Russian-born Alina Bronsky made a splash with 2011’s The Hottest Dishes of the Tartar Cuisine, with praise from sources as varied as The Daily Beast and the Financial Times. She’s back with a third novel, Just Call Me Superhero, serving up more biting wit and a no-frills style that readers can eat up in big, satisfying chunks.
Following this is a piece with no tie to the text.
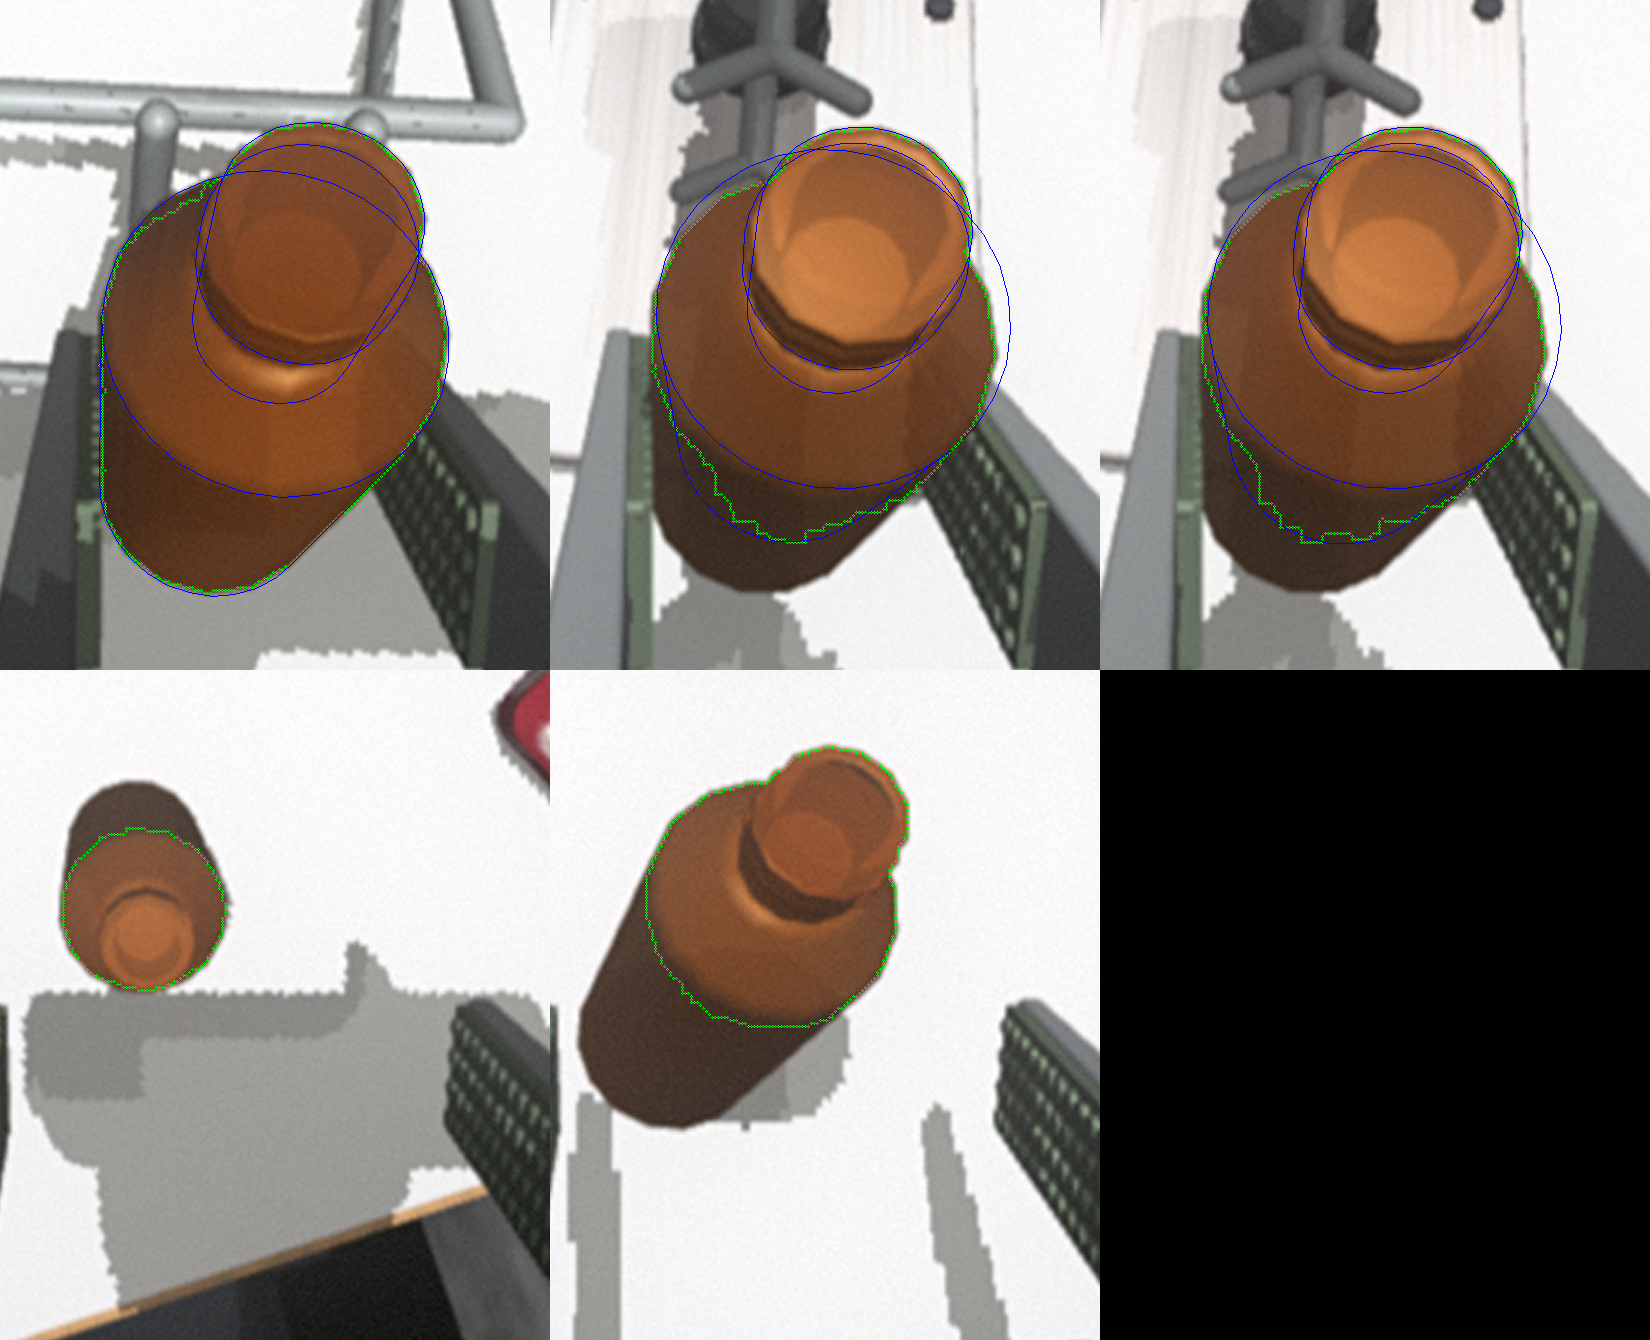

It’s been a year since Marek, a 17-year-old from Berlin, was mauled by a Rottweiler. Perpetually hidden behind sunglasses, he avoids mirrors and most people, struggling with their shocked reactions to the sight of his face. It takes a trick by his mother, no-nonsense divorce lawyer Claudia, to get him to a support group, but one look at the beautiful wheelchair-bound Janne keeps him at the meeting. Though he despises his other new cohorts and their leader, dubbed “the Guru,” his longing for the ice-cold Janne keeps him coming back. A trip to the countryside tests his maturity and puts him at odds with the group, but when a family emergency calls him away, he finds he might need those “cripples” more than he realized. Whisked off to the home of his young stepmother and the half-brother he barely knows, Marek faces a gauntlet of challenges to his self-absorption. Through this, he begins his journey to self-acceptance.
A twist ending comes out of left field, but the sum of Just Call Me Superhero is greater than its disparate plot parts: Bronsky’s sharp humor, her deftly painted characters and Marek’s strong narrative voice are all it needs. A painful, tender, very funny bildungsroman void of sentimentality, Bronsky’s book captures contemporary European adolescence in one delicious swoop. Adults and teens should enjoy it equally.